Although dispersion of research information to as many people and as rapidly as possible seems desirable, there are potential drawbacks to this approach to open access. Authors’ fees of $1,500 per paper are insufficient to support rigorous peer review and the other activities of an outside editorial office maintained by journals such as Diabetes Care. Fees of these types would have to be taken from grants supporting the research and would certainly curtail publications not supported by grants. Open access, as currently construed, requires posting of the peer-reviewed accepted manuscript before copy editing, a process that almost always results in some changes, some of which may change content meaning. Open-access publishers require authors or copyright holders to make a sweeping grant of rights to all users, including an irrevocable right to use or reproduce the work in any form and to make derivative works for any purpose, including commercial ones, without prior authorization. The potential to make medical literature susceptible to misrepresentation is obvious.

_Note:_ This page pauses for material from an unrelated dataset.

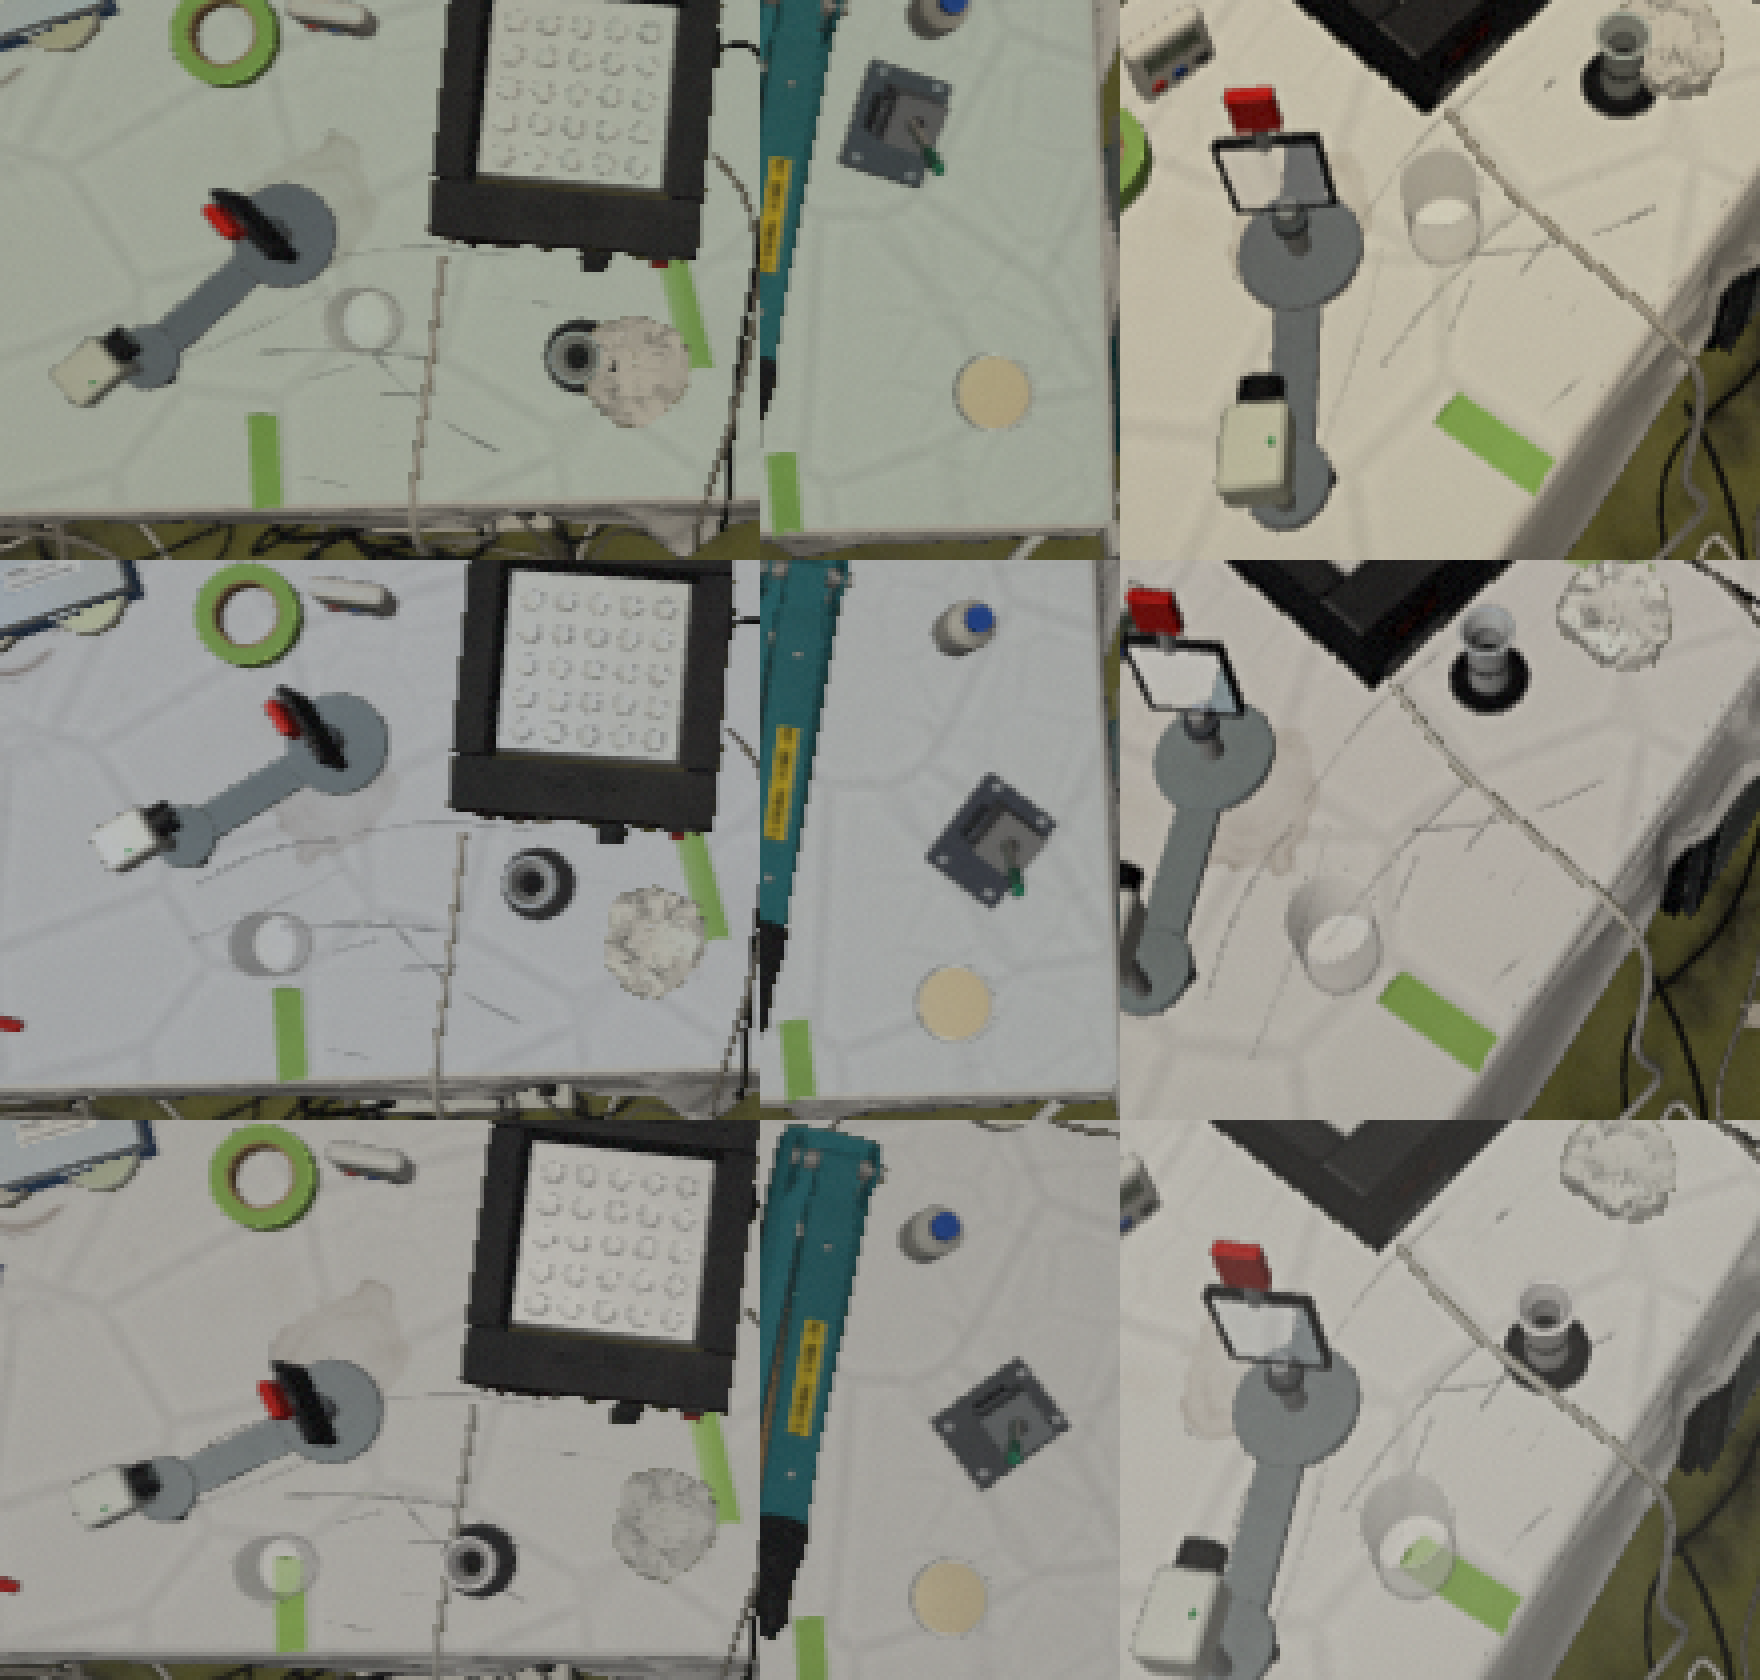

In September, the federal government took an initial step toward implementing open access, one that will affect NIH-funded authors publishing in this and other journals. NIH Director Elias Zerhouni, MD, has issued a proposed rule that would require all NIH grantees to deposit a copy of manuscripts accepted by journals into an NIH repository, Pub Med Central, where they would be freely available online after 6 months (this would be before publication for some journals). Diabetes Care and Diabetes now make our content freely available online 6 months after publication. We need to follow this issue closely.
As we enter the final innings of the game, the editorial team continues to anticipate the excitement and challenges of providing new high-quality scientific information that has current or near-term clinical relevance for people with diabetes. You, our readers, and the ADA should expect no less.